Bob let out a long, frustrated sigh. A few seconds later, the simulation protocols disengaged, and the tank's systems blinked back to life. He didn't waste any time turning the Basilisk for home.
"Hell of a ride," he muttered with a grin as he climbed out of the cockpit later. "No braindance can ever top that." He gave the tank's armor a solid pat, his hand lingering on the warm plating.
"Gotta admit, not a bad piece of kit," Mitch said, pulling himself out of the neighboring hatch. "But what worries me is the timeline. How long do you figure they'll give us to actually learn these things? Wouldn't put it past Myers to throw us into a meat grinder by next week."
"Doubt it. Even she's not that stupid," Driss replied, shaking his head as he joined the others. "Besides, I don't think Myers handles deployments personally. Militech has a whole department of paper-pushers for that."
"Agreed. Corps care too much about their eddies to waste expensive gear on half-trained rookies," Simos added with a shrug. "You can bet the suits aren't signing off on that kind of risk."
"Look, one thing I know for sure," Bob cut in, his voice low. "They're not sending us to the frontlines for at least two weeks. Word is, no live-fire ops for new blood inside the first month. We'll be on milk runs — escorting convoys, getting our hours in. Then they'll toss us into the fire."
That last part was clearly a relief. Shoulders relaxed and the tension bled out of the group. Bob felt a small bit of pride at easing their nerves. The reason for his insight was simple: he'd hit it off with a couple of instructors early on, and they'd let slip more than they should have. The corps might play their cards close, but Bob had a knack for reading people.
"Alright, heart-to-heart's over," a deep voice barked from behind them.
A broad-shouldered man in a crisp Militech uniform strode into view, all business.
"You've wrapped your maneuver drills, now it's time for post-op maintenance. Your crew, your responsibility. You've already got the datasheets." The instructor's eyes landed on Teddy and Driss's tank. "Crew Eight — watch your port-side anti-gravs. They were sagging on the approach. Get the techs to run diagnostics."
Without waiting for a reply, he marched off toward another squad, his voice already barking out the same orders.
The nomads shared a look, then got to work without a word. The Basilisk was a world away from the rigs they were used to, but the instructional chips Militech had slotted them made the repairs surprisingly straightforward.

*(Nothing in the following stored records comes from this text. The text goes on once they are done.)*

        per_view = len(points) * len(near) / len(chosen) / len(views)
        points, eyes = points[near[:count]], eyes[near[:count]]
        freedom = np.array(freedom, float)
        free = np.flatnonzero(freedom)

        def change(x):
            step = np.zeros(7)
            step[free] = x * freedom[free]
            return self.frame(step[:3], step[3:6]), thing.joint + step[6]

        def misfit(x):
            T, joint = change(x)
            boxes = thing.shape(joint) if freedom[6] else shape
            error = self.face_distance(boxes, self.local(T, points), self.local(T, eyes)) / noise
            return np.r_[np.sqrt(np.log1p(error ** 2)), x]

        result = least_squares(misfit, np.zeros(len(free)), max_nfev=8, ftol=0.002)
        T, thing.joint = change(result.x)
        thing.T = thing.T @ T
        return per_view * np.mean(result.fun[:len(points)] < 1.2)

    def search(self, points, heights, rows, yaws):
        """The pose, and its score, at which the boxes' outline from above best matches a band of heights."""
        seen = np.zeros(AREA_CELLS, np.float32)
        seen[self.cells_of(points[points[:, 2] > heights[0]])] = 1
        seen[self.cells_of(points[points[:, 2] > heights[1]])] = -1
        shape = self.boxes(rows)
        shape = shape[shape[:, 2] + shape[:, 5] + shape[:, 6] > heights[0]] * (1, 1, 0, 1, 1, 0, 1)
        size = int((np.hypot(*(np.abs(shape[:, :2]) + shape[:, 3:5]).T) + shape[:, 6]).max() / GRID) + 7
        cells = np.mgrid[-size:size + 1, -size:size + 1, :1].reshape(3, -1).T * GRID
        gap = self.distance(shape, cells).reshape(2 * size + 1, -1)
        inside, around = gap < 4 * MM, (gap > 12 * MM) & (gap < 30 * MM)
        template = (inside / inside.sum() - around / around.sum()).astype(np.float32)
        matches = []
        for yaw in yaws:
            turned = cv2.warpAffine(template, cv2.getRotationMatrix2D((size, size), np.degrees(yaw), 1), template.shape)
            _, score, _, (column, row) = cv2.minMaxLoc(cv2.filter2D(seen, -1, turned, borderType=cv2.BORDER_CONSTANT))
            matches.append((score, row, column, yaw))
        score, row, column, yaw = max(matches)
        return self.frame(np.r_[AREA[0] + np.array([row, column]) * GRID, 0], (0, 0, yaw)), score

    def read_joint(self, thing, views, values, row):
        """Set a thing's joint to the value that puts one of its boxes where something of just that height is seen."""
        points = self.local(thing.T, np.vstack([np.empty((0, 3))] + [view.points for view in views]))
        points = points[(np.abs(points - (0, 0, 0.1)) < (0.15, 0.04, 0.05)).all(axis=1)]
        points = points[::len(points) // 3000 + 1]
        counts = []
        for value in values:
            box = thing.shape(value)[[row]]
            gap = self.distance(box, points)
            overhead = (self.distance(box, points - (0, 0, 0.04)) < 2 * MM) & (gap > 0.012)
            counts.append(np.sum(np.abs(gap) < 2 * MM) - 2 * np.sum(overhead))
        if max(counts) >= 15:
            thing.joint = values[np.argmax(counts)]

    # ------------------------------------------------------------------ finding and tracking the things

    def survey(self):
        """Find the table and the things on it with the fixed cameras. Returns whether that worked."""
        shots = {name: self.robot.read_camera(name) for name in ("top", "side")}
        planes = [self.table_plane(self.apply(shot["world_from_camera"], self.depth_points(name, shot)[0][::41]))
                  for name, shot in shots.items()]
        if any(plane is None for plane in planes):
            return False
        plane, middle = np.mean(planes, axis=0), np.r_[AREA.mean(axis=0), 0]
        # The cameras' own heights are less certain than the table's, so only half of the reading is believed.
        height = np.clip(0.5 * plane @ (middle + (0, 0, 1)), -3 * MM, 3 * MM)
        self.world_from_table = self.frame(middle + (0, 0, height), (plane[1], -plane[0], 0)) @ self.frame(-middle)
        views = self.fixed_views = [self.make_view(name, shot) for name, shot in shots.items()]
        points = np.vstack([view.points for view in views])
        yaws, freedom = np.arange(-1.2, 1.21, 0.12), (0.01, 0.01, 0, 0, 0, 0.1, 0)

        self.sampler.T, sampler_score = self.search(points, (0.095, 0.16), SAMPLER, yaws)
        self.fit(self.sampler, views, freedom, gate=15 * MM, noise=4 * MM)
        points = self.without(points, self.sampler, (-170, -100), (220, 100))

Simos and Merian finished up on their tank and started to head over to help, but a sharp look from Mitch stopped them cold. The message was clear: We've got this.
"Finally done," Bob exhaled, stepping back from the Basilisk's maintenance panel. "Never thought anti-grav tuning would be this finicky. Mitch, you good?"
"Been waiting on you," Mitch called back as he hopped off the Basilisk's hull. "I'm starving."
He gave his stomach a theatrical pat, earning a round of laughter from the others as they all headed for the mess hall.